Benjamin Bryce is an Associate Professor at the University of British Columbia. His research focuses on migration, health, education, and religion. He is the editor-in-chief of the Journal of the Canadian Historical Association. He is the author of two monographs, most recently The Boundaries of Ethnicity: German Immigration and the Language of Belonging in Ontario (McGill-Queen’s University Press, 2022).
The popularity of the restaurant Medieval Times, with its ten locations in Canada and the United States so far, is one of many examples of the enduring place that (mis)representations of medieval Europe still have in modern imaginations. Exploring how the medieval world is understood and depicted in the modern is the relatively new subdiscipline of medievalism studies. As David Matthews argues in Medievalism: A Critical History, the exploration of how the Middle Ages was perceived in later eras of history began almost as soon as the Middle Ages ended. But as a modern sub-discipline of the study of medieval culture, interest in medievalism began to grow in the last quarter of the twentieth century. Engagement with the topic was initially fuelled by other disciplinary explorations of medieval inspired art and literature, like Walter Scott’s Ivanhoe (published in 1819) and Francis Dicksee’s many paintings inspired by fantasies of the Middle Ages (See Fig. 1). But by the turn of thetwenty-first century, conferences and publications were being dedicated to the broad theme of medievalism.

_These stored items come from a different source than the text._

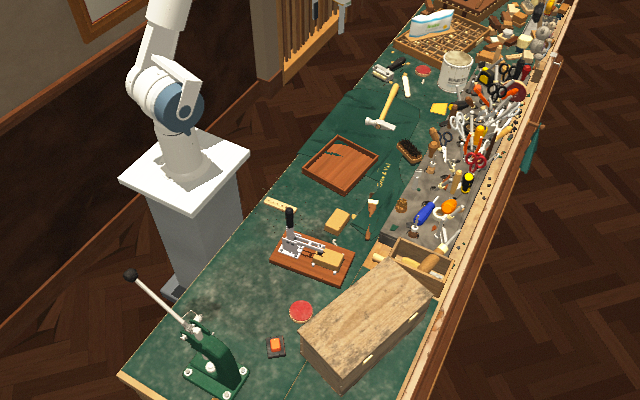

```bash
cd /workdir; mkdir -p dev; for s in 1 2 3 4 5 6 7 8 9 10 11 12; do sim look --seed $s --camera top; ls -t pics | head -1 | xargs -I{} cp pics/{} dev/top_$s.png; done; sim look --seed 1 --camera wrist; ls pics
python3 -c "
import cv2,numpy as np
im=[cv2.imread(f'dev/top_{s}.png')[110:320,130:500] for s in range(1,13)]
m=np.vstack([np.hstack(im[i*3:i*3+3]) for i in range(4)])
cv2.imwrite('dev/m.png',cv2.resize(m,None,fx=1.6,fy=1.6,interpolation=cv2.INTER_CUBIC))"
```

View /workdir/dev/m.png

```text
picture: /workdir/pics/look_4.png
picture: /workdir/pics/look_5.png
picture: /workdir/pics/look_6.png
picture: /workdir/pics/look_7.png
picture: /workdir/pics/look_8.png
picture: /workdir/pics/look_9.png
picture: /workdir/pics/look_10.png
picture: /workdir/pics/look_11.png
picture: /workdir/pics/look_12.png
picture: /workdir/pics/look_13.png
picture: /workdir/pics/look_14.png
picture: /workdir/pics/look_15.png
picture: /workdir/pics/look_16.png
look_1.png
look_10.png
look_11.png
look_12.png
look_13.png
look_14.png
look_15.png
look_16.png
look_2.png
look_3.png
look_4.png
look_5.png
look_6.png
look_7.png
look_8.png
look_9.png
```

Figure 1. Sir Francis Dicksee’s Funeral of a Viking
Source: Wikimedia Commons
Along with this interest in how modern cultures represented the medieval past came the growing realization that various groups used imaginary pasts to support present exclusionary politics. In terms of medievalism, amongst such groups, an idealized medieval past was presented as homogenously white, patriarchal and Christian. Scholars like Mary Rambaran-Olms, Dorothy Kim and Johnathan Hsy, Adam Miyashiro and Helen Young and many others noted this, while also arguing that such problematic ideas had been supported by the disciplines of medieval studies and history themselves which have a legacy of colonial and racist methodologies and practices.
Yet, nostalgic misrepresentations of the distant past is a global phenomenon. The interest in Chinese dragons, Japanese samurai, ancient Egypt, or fallen Indigenous empires in the Americas share many features with the problematics of medieval nostalgia outlined above. In all cases, people living in the same space as those in the distant past and people living elsewhere in the world wax nostalgic for an incomplete vision of the past.

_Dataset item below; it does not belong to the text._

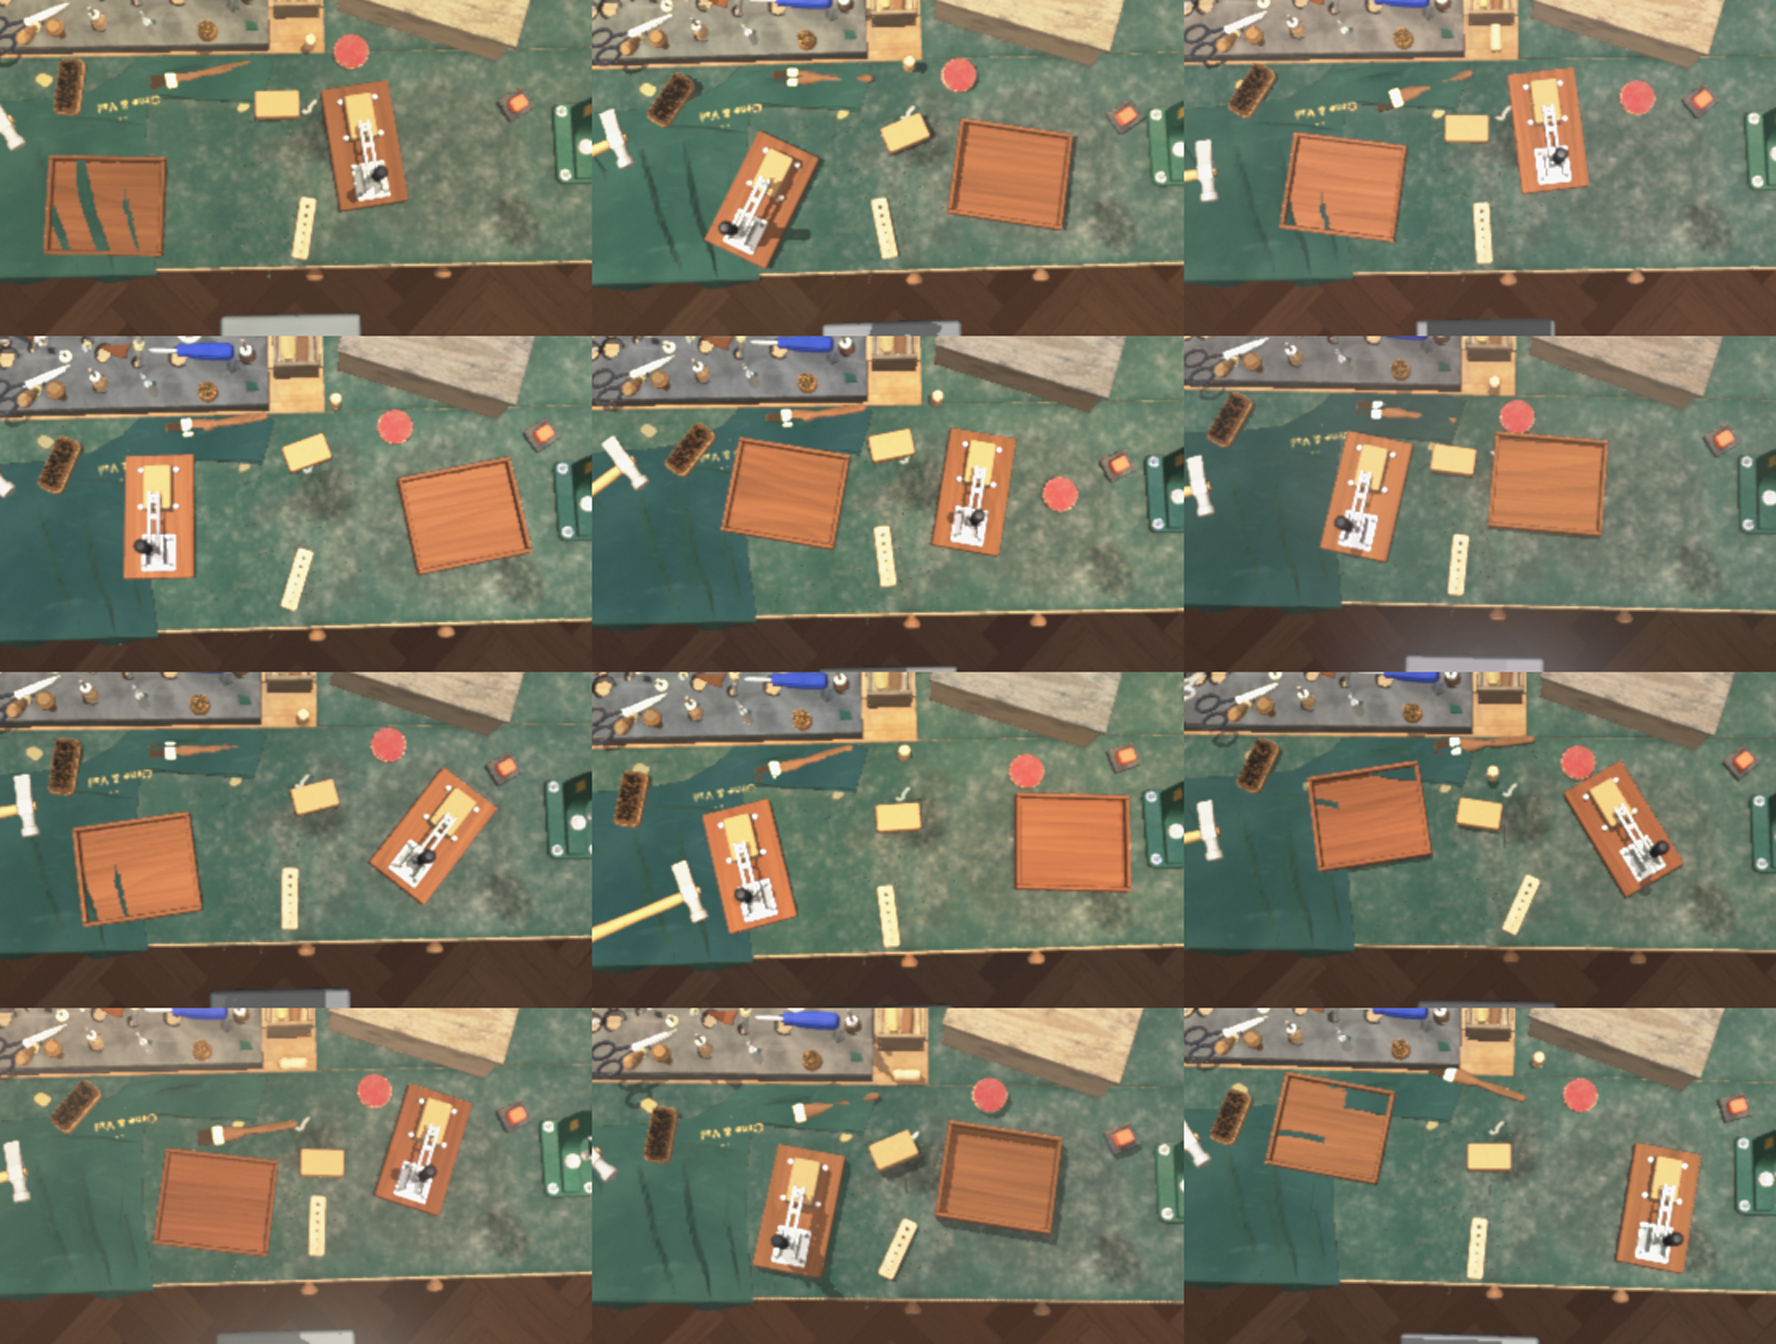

The five contributors to this forum, focusing on China, Latin America, the United States, Egypt, and Canada show the global nature of what is usually discussed as medievalism. Julie Gibbings shows how accusations of medieval, feudal, and backwardness have shaped political discourse in Latin America since independence and fuel ongoing policies toward and ideas about Indigenous peoples and perceptions (whether self- or external) about development. Sara Ann Knutson zooms in on the recent Disney superhero series, Moon Knight, as one of so many possible examples about the nostalgic misrepresentation of ancient Egypt and archaeology and their implications for how North Americans and Europe interact with Egypt, the Arab world, and other non-European places. In her essay, Donna Trembinski shows how a curious fixation on medieval European traditions in higher education continue to shape governance structures in Canadian universities. Far more than quaint tradition, the medieval rituals regarding disciplinary autonomy, fraternities, and oral exams also mask the nostalgic desires of university communities. Shoufu Yin looks at a range of movies and video games, which show a mix of North American and East Asian representations of the past, to ask how both the producers and consumers of these contemporary media Orientalize and fetishize the imperial past and in particular women in war. In his article, Robert Zecker shows how the ongoing nativist bent in US discussions about immigration show an evolving nostalgia for a distant past where immigration and a pure America were apparently always in harmony.
Combined the contributors to this forum, the first of the Journal of the CHA’s new online forum, decentre Europe and show the global nature of how nostalgic misrepresentations shape our present.